Abstract

We use detailed nucleosynthesis calculations and a realistic prescription for the environment of the first stars to explore the first episodes of chemical enrichment that occurred during the dark ages. Based on these calculations, we propose a novel explanation for the increased prevalence of carbon-enhanced metal-poor (CEMP) stars with decreasing Fe abundance: The observed chemistry for the most metal-poor Galactic halo stars is the result of an intimate link between the explosions of the first stars and their host minihalo's ability to retain its gas. Specifically, high-energy supernovae produce a near solar ratio of C/Fe, but are effective in evacuating the gas from their host minihalo, thereby suppressing the formation of a second generation of stars. On the other hand, minihalos that host low-energy supernovae are able to retain their gas and form a second stellar generation but, as a result, the second stars are born with a supersolar ratio of C/Fe.
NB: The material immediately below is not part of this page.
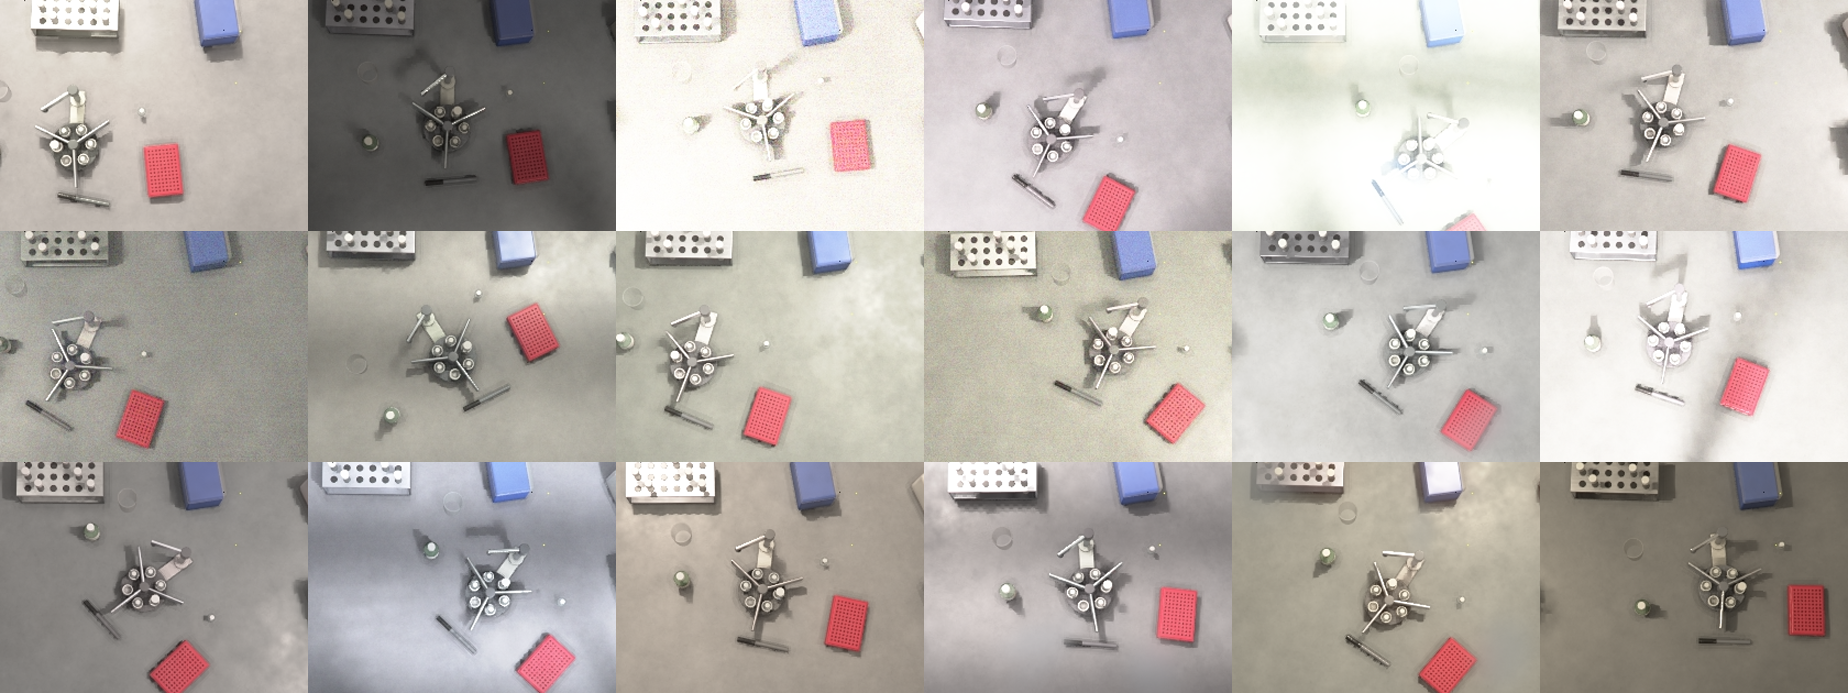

Our models are able to accurately reproduce the observed distributions of [C/Fe] and [Fe/H], as well as the fraction of CEMP stars relative to non-CEMP stars as a function of [Fe/H] without any free parameters. We propose that the present lack of chemical evidence for very massive stars (>140 Msun), that ended their lives as a highly energetic pair-instability supernova, does not imply that such stars were rare or did not exist; the chemical products of these very massive first stars may have escaped from their host minihalo, and were never incorporated into subsequent generations of stars. Finally, our models suggest that the most Fe-poor stars currently known may have seen the enrichment from a small multiple of metal-free stars, and need not have been exclusively enriched by a solitary first star. These calculations support the idea that some of the surviving dwarf satellite galaxies of the Milky Way are relics of the first galaxies.